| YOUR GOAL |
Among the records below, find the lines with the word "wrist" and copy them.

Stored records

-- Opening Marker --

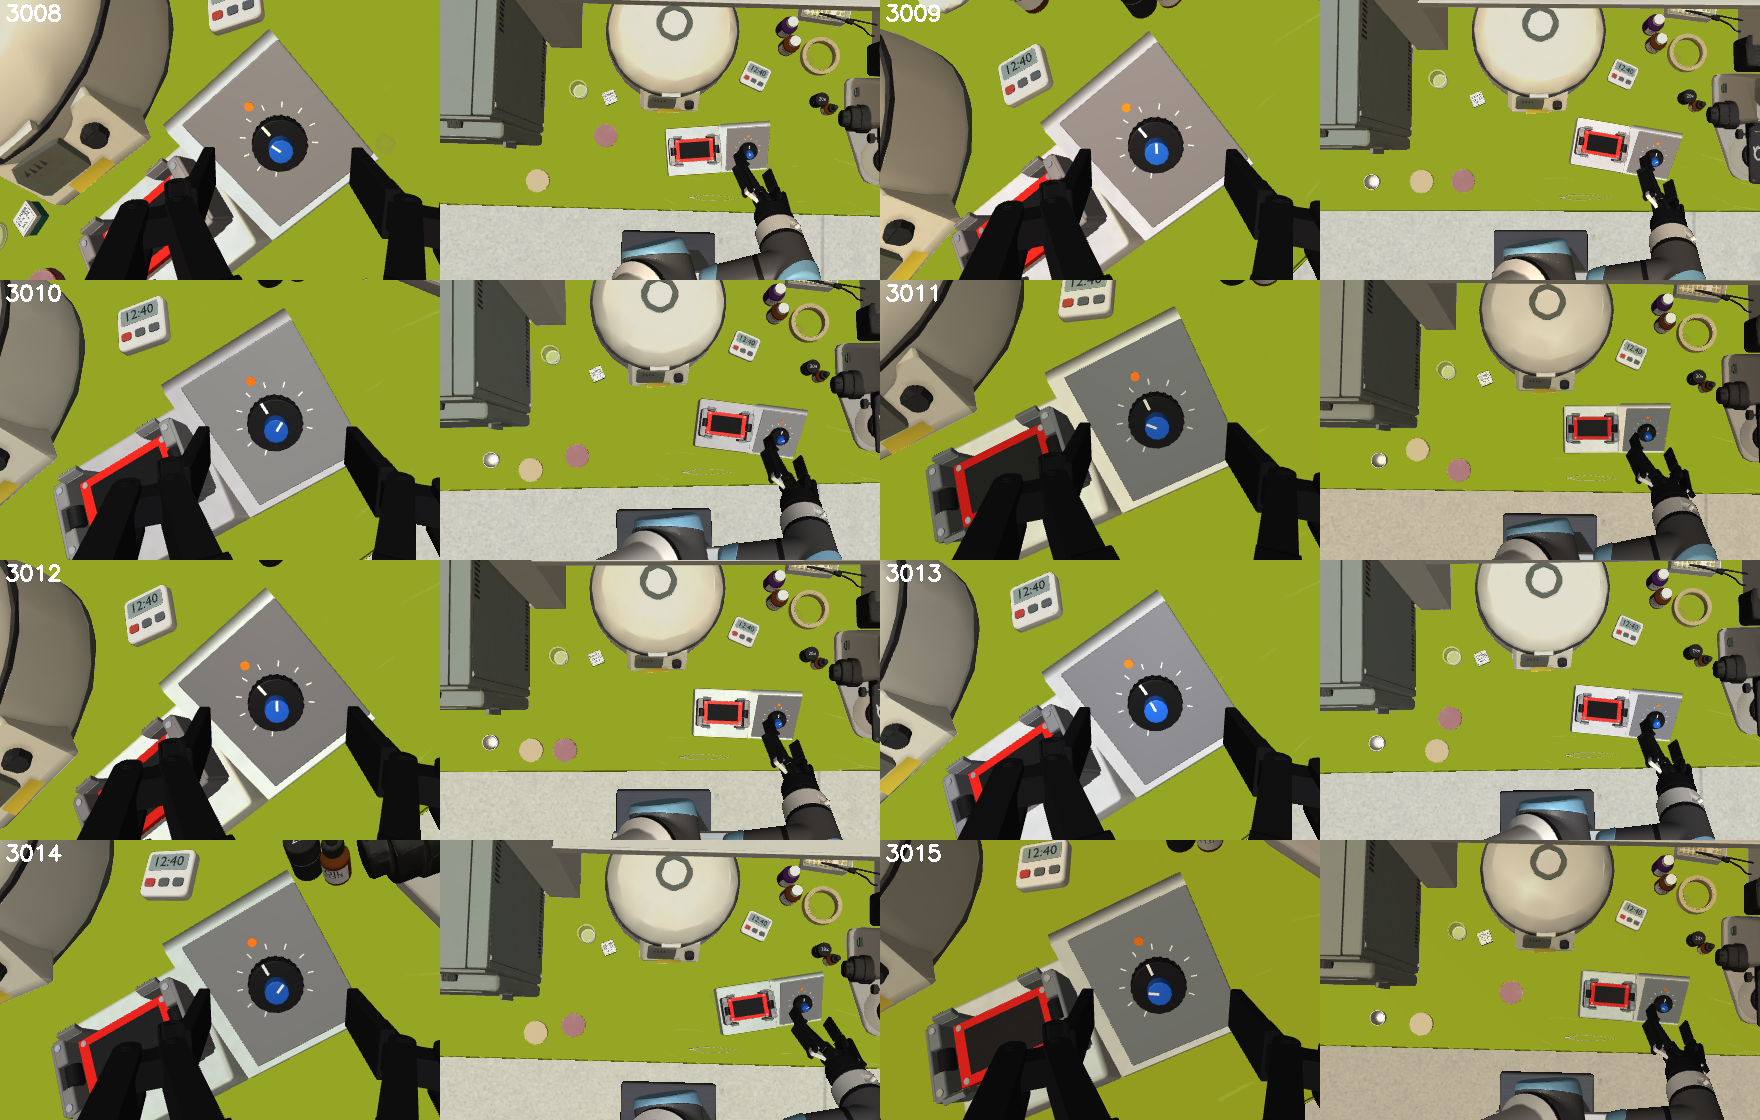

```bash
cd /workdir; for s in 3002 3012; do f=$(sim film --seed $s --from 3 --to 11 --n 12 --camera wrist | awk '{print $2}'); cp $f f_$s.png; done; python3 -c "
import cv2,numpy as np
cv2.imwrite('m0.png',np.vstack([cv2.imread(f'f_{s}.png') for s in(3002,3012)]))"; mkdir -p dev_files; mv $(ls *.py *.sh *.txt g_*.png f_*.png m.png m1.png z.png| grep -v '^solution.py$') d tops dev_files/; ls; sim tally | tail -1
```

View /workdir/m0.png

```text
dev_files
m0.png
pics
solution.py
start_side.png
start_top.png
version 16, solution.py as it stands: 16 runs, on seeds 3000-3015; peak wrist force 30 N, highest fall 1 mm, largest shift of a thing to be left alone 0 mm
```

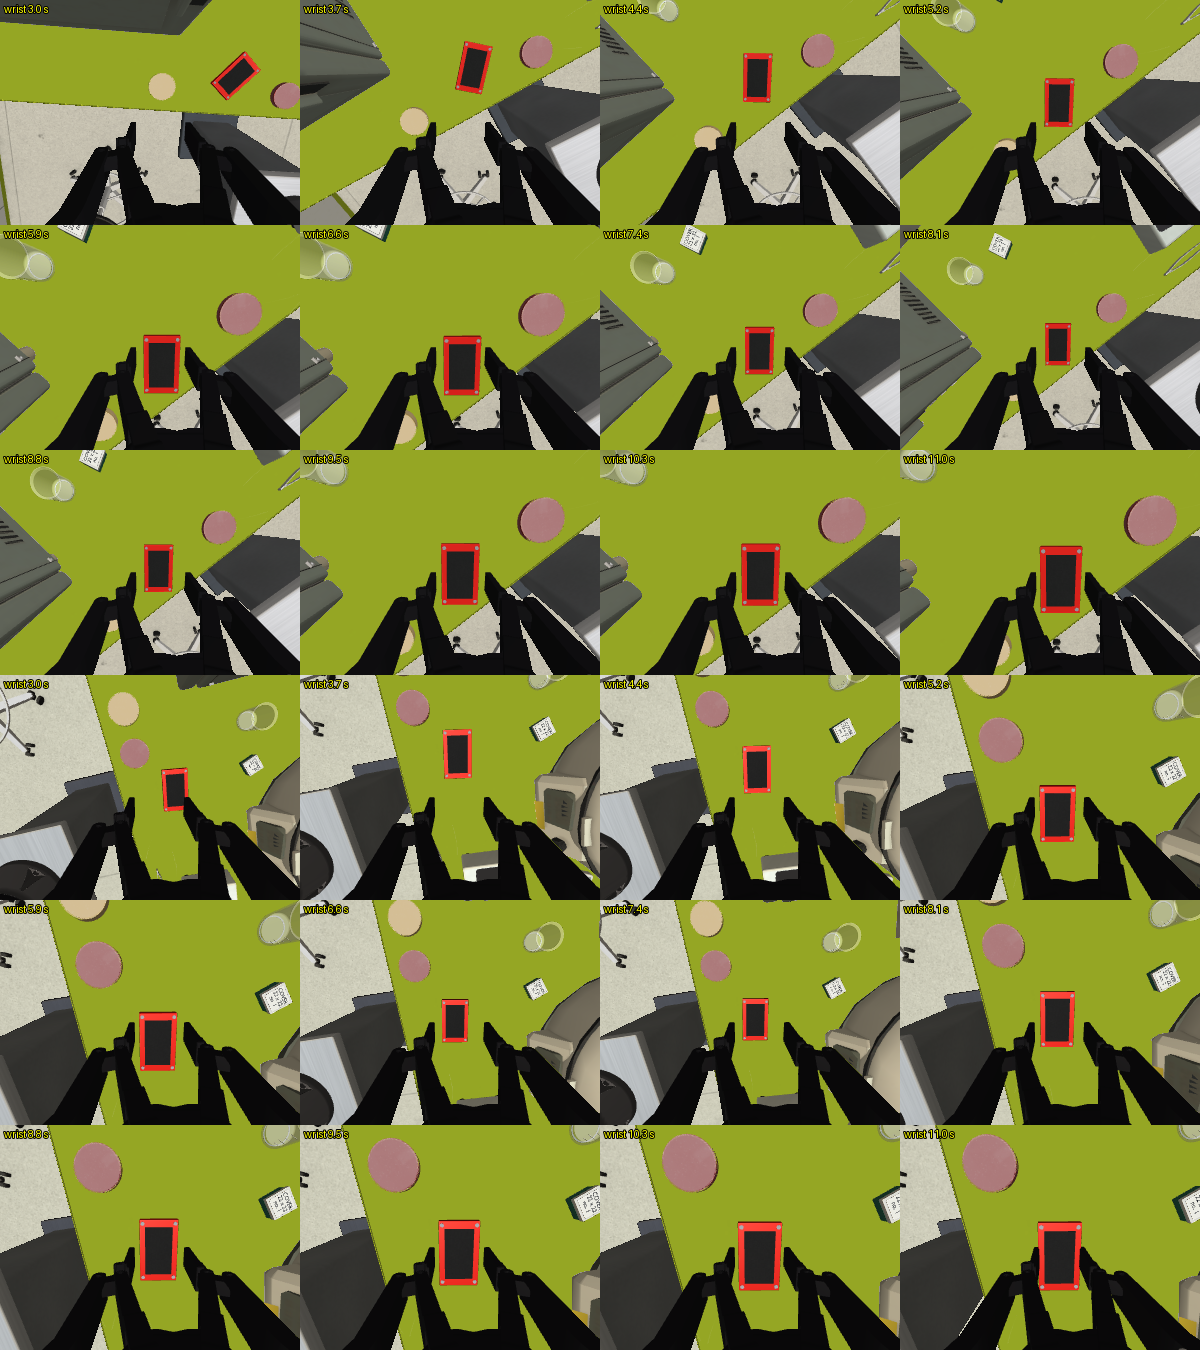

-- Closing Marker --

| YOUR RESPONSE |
cd /workdir; for s in 3002 3012; do f=$(sim film --seed $s --from 3 --to 11 --n 12 --camera wrist | awk '{print $2}'); cp $f f_$s.png; done; python3 -c "
version 16, solution.py as it stands: 16 runs, on seeds 3000-3015; peak wrist force 30 N, highest fall 1 mm, largest shift of a thing to be left alone 0 mm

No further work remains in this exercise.